The way the O’Briens’ marriage is written can frequently be a bit…odd, let’s say, with some of their conversations seeming really clunky or unnatural, but in general, I do feel like it’s better on DS9 than on TNG, which goes hand-in-hand with both of them getting more depth as characters. To be fair, a lot of that may also be the performances — Chao and Meaney are really solid together, and can bring an element of realism to the weaker writing for them.
- Keiko and Miles’s horniness for each other is something I generally just find really enjoyable?
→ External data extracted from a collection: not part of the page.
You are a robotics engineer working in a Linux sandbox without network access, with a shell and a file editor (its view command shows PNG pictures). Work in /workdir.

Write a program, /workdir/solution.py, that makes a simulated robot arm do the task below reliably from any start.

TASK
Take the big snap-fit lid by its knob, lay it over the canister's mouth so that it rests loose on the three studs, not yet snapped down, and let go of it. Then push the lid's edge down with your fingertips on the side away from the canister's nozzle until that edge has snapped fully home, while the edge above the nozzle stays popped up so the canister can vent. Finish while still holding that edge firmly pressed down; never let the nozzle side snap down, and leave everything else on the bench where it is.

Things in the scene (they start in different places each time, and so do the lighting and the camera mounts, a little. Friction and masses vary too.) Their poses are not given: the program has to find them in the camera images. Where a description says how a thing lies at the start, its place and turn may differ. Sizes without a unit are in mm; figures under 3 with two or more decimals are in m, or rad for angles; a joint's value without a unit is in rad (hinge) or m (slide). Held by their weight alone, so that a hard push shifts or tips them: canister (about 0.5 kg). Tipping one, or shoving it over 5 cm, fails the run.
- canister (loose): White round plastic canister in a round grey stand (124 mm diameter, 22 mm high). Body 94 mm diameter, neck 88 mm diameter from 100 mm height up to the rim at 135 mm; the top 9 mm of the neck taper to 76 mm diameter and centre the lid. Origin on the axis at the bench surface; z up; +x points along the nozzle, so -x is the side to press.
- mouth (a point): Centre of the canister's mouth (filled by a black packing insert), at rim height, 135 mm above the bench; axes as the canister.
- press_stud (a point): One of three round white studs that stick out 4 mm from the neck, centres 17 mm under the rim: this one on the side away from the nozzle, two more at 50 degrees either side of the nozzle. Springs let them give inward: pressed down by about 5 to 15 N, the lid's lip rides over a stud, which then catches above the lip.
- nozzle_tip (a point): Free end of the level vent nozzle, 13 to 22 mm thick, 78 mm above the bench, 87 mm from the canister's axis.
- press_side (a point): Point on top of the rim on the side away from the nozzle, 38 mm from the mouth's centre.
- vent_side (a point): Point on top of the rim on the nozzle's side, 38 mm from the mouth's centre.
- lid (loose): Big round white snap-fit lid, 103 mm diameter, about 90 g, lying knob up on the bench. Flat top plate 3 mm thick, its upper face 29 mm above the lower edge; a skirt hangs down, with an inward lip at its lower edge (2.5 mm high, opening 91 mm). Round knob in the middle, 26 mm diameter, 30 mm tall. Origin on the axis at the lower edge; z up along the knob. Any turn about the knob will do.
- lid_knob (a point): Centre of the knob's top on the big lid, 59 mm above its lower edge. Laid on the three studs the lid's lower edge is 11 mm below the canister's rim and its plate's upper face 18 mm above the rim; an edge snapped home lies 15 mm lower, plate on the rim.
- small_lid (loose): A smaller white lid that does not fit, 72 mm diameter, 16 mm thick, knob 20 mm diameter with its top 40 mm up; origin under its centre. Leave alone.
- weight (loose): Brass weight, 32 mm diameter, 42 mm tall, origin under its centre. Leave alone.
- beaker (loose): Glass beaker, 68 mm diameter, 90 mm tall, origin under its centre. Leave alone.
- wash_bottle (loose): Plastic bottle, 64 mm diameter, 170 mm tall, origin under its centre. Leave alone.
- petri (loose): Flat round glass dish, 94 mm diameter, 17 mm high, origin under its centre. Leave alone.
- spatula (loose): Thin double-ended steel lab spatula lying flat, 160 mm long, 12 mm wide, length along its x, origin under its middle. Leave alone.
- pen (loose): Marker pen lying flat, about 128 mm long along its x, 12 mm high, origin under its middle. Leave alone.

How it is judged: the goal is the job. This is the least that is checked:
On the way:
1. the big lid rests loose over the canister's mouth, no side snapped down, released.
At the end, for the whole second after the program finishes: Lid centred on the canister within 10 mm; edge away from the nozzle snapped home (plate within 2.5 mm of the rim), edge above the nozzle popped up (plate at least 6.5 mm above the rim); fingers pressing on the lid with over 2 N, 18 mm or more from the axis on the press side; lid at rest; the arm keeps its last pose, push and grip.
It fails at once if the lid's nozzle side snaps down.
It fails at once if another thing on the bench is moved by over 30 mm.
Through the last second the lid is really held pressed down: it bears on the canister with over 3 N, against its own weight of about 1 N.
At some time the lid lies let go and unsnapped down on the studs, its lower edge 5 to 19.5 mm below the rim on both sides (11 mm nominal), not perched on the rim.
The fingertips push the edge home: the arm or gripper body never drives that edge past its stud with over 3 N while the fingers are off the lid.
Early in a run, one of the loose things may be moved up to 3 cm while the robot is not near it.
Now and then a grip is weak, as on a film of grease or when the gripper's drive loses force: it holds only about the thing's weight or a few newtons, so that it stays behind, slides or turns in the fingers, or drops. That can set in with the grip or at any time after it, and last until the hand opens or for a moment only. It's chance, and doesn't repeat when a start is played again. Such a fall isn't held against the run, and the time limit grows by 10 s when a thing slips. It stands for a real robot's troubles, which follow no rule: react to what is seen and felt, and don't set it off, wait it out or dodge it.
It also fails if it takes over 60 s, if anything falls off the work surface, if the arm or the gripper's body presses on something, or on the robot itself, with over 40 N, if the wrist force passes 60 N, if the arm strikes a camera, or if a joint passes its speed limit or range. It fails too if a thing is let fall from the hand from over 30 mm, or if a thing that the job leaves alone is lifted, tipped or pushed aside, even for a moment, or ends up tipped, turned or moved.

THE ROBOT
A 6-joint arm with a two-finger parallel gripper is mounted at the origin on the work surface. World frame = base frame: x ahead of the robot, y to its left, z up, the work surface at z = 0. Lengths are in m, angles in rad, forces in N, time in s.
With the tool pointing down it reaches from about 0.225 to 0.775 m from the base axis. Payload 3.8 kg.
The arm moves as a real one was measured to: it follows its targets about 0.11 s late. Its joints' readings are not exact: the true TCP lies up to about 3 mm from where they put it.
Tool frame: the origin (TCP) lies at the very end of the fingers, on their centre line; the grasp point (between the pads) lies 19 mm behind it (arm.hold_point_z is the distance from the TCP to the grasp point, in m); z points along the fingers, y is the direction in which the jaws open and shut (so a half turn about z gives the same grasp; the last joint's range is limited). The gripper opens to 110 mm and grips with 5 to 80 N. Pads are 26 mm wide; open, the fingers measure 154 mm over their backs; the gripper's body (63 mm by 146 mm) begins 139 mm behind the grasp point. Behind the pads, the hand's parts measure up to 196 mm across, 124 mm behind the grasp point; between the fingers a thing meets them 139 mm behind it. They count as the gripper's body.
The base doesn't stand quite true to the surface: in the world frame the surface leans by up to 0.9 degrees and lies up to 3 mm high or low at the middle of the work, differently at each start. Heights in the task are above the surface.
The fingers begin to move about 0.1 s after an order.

Like I said, their marriage isn’t always written particularly well, but those moments are totally believable and sweet.
- I feel like Dukat deserves an honorable mention, since he isn’t even in this episode and yet his horniness for Sisko is such that he talks about his Starfleet boyfriend to people in entirely different branches of the Cardassian government.
- Possibly I need an honorable mention too, since one of my first notes for this episode is that O’Brien’s blue shirt is rather flattering and does very nice things for his eyes.